POST SCRIPT: Tortured logic
The Daily Show discusses the damage done to language by the 'war on terror'.
October 11, 2007
The effect of education on religion
Voltaire was stinging in his criticisms of religion in general and Christianity in particular. He provided his own definition of a Christian as follows: "A good-natured, simple fellow; a true lamb of the fold, who, in the innocence of his heart, persuades himself that he firmly believes unbelievable things that his priests have told him to believe, especially those he cannot even imagine. Consequently, he is convinced that three x's make fifteen, that God was made man, that he was hanged and rose to life again, that priests cannot lie, and that all who do not believe in priests will be damned without remission."
Voltaire was being sarcastic when he made the statement that Christians are necessarily 'good-natured' because elsewhere he makes clear that he knows that religious people are capable of incredible evil. But he may have genuinely thought that one had to be simple (in the sense of naïve) to believe in god because he viewed the whole concept of god as requiring one to believe preposterous things. As he said: "The son of God is the same as the son of man; the son of man is the same as the son of God. God, the father, is the same as Christ, the son; Christ, the son, is the same as God, the father. This language may appear confused to unbelievers, but Christians will readily understand it."

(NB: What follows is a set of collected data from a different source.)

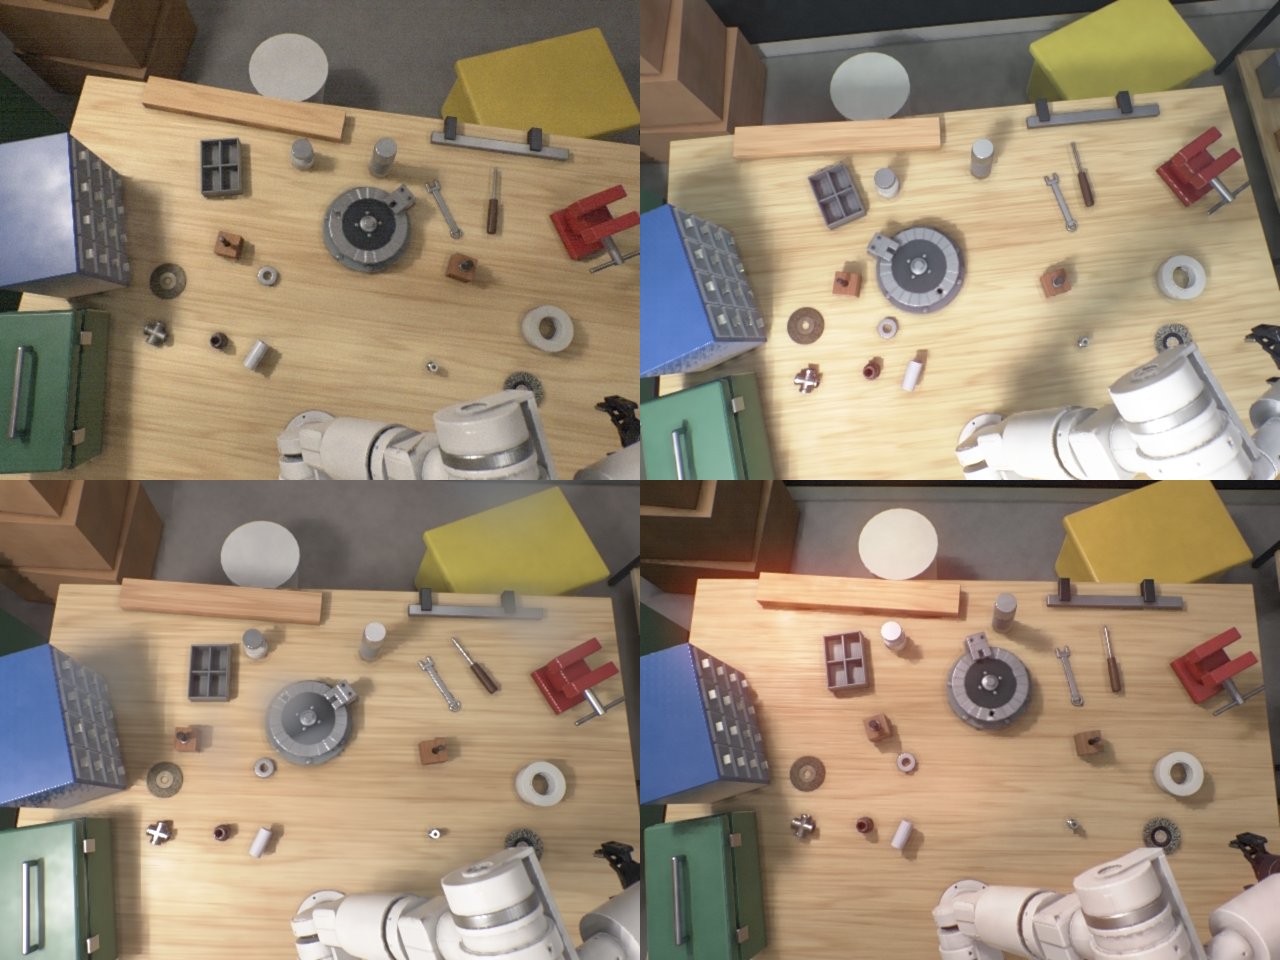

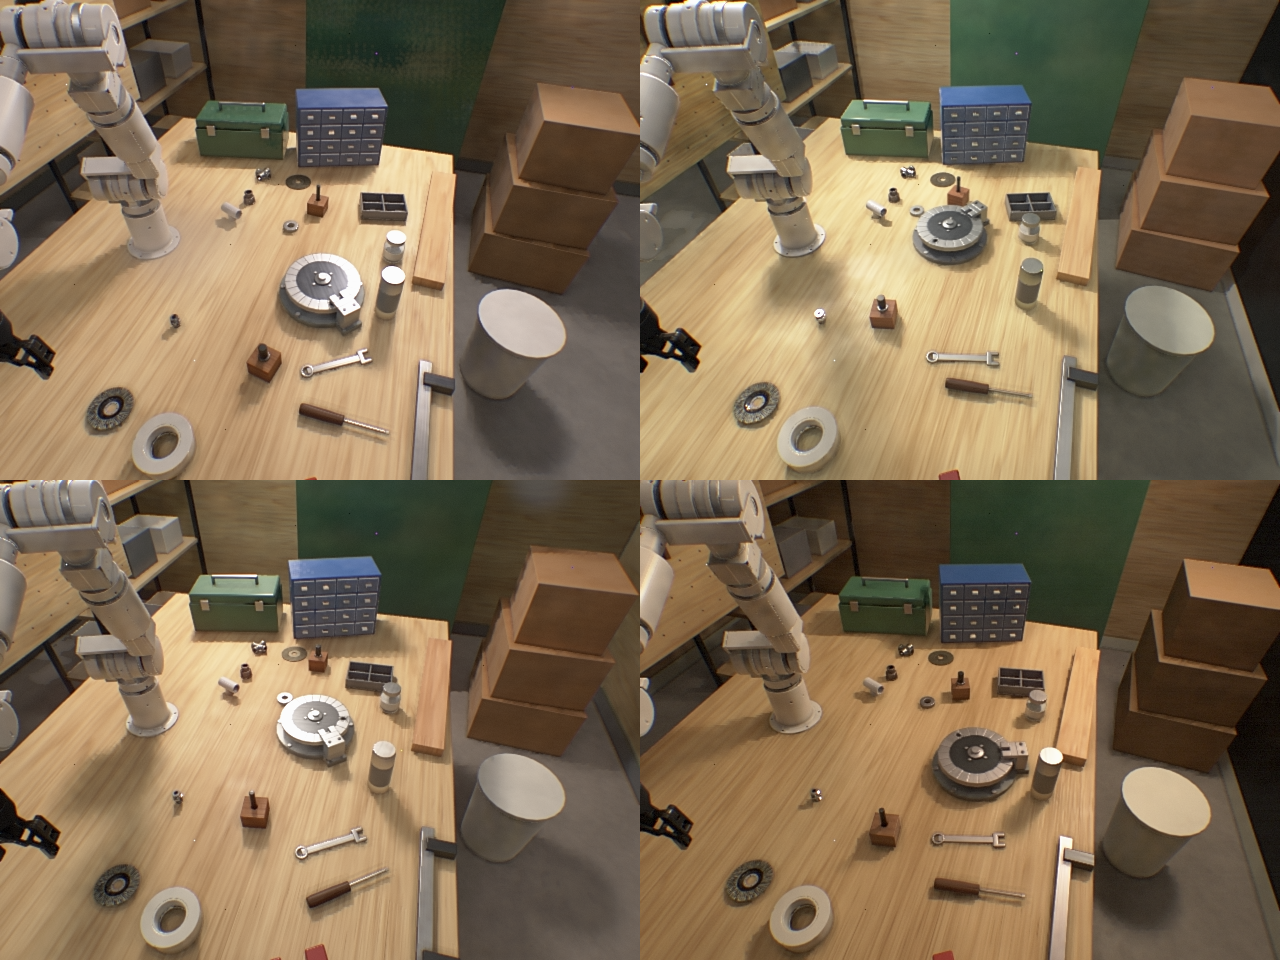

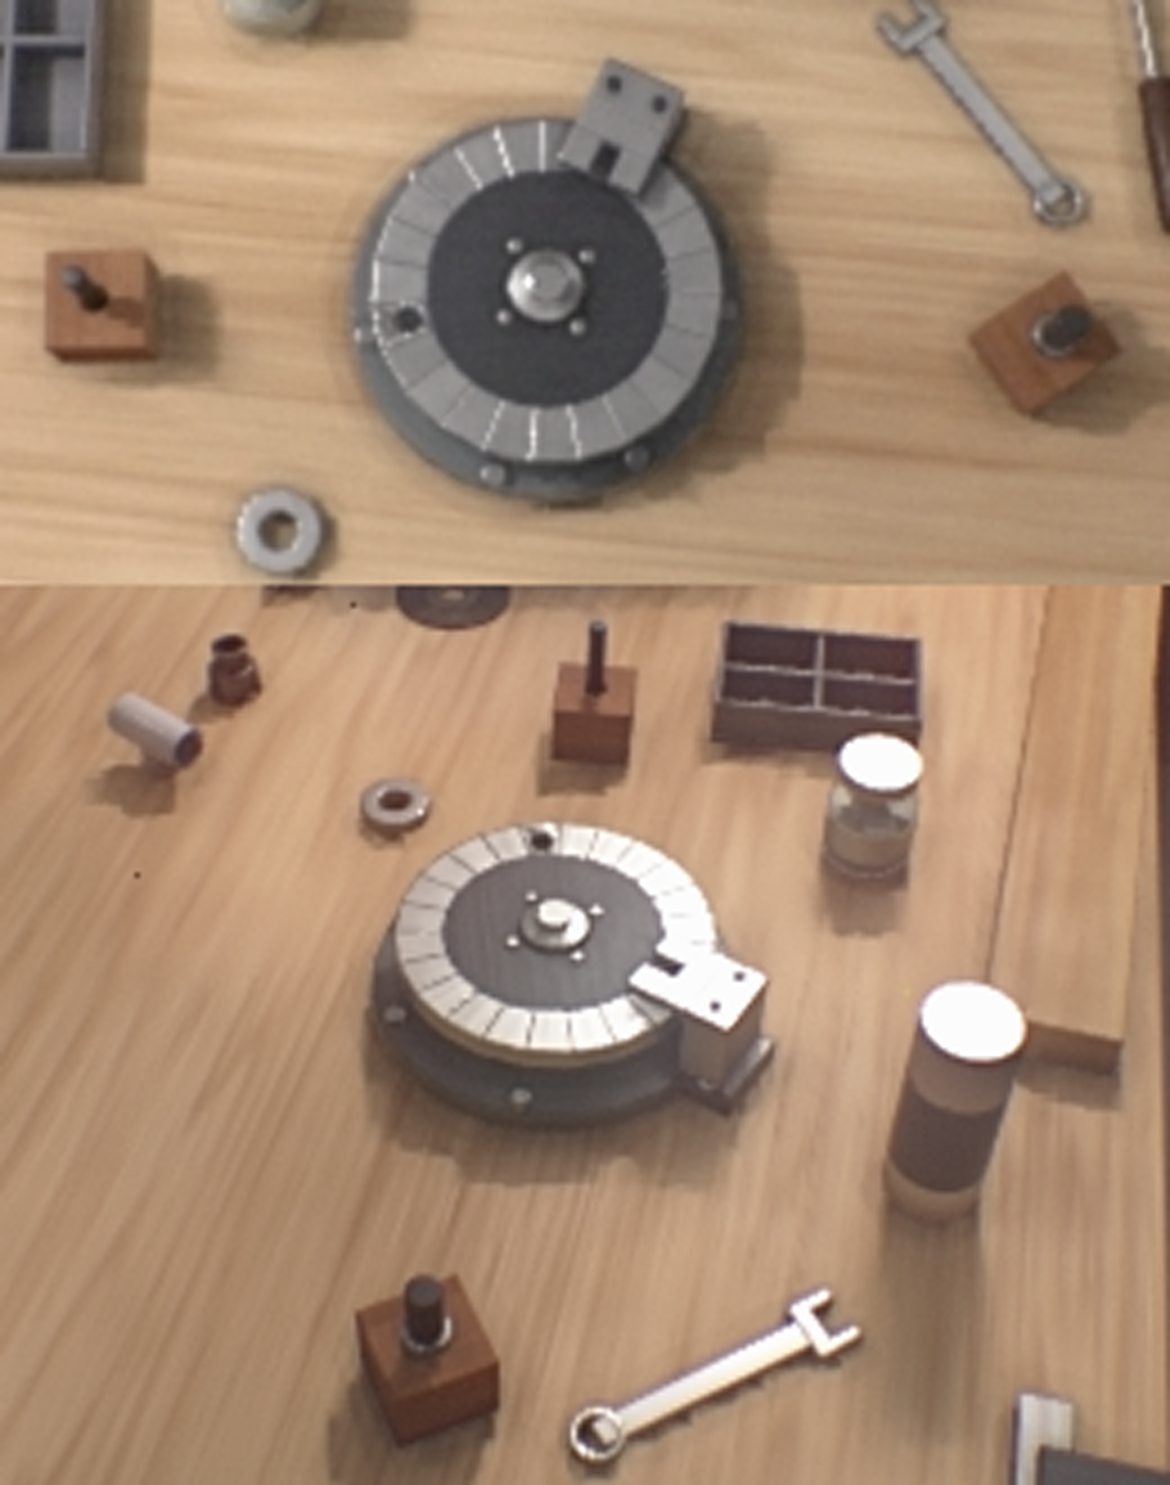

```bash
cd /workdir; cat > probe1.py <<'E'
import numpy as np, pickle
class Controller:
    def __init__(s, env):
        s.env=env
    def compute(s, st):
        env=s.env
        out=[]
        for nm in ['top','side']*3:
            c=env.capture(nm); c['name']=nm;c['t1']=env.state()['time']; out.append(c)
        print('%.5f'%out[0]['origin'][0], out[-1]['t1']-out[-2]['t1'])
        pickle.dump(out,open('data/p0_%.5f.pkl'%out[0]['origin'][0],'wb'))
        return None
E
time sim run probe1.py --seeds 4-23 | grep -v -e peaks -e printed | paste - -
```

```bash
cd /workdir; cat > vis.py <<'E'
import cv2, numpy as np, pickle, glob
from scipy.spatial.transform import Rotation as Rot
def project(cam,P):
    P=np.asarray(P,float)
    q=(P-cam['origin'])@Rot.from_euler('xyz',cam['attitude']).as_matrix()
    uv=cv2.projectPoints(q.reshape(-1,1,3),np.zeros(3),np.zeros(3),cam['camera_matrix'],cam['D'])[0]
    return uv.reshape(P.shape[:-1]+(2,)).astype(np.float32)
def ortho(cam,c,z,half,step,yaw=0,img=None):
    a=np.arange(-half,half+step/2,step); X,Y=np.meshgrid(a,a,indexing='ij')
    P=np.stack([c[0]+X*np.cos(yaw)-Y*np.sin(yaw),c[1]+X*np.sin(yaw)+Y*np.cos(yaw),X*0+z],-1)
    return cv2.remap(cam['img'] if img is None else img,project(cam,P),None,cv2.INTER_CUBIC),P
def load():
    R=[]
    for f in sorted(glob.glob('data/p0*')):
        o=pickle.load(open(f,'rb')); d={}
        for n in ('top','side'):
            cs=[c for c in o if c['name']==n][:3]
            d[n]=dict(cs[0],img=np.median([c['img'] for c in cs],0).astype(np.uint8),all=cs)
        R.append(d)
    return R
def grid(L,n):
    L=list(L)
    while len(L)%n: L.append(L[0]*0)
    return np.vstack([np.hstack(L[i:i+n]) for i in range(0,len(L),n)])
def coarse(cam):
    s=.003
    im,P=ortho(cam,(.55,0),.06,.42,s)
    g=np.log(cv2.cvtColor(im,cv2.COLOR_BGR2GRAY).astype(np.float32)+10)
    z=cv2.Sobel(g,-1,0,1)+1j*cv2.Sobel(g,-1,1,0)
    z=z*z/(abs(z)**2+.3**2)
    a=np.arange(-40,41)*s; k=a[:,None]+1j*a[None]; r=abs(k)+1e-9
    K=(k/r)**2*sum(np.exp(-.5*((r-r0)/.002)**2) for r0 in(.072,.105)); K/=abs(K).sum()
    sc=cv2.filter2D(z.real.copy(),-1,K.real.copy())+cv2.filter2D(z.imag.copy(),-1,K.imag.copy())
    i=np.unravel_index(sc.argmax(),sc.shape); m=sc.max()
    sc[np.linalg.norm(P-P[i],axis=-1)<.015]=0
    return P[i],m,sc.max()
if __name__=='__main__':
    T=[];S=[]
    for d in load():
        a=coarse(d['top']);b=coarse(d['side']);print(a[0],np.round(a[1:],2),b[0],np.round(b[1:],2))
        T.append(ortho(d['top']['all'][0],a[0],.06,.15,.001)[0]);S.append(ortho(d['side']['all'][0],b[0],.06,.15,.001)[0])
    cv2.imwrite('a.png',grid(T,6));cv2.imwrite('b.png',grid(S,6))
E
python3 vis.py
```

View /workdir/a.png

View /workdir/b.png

And to reiterate his view that to adopt religion involved the abandonment of reason, he said: "The truths of religion are never so well understood as by those who have lost the power of reasoning." (Voltaire, Philosophical Dictionary (1764), taken from Jonathon Green, The Cassell Dictionary of Cynical Quotations.)
The authors of the current crop of atheist books have attacked religion head-on by showing how untenable the claims of religion are, and how antithetical to rational thought. I have argued before that there are no mitigating benefits for religion that cannot be obtained from other sources. Since people should have the right to believe anything they want, the practical question becomes: What is the best way of making the unappealing aspects of religion better known so that more people will voluntarily relinquish it?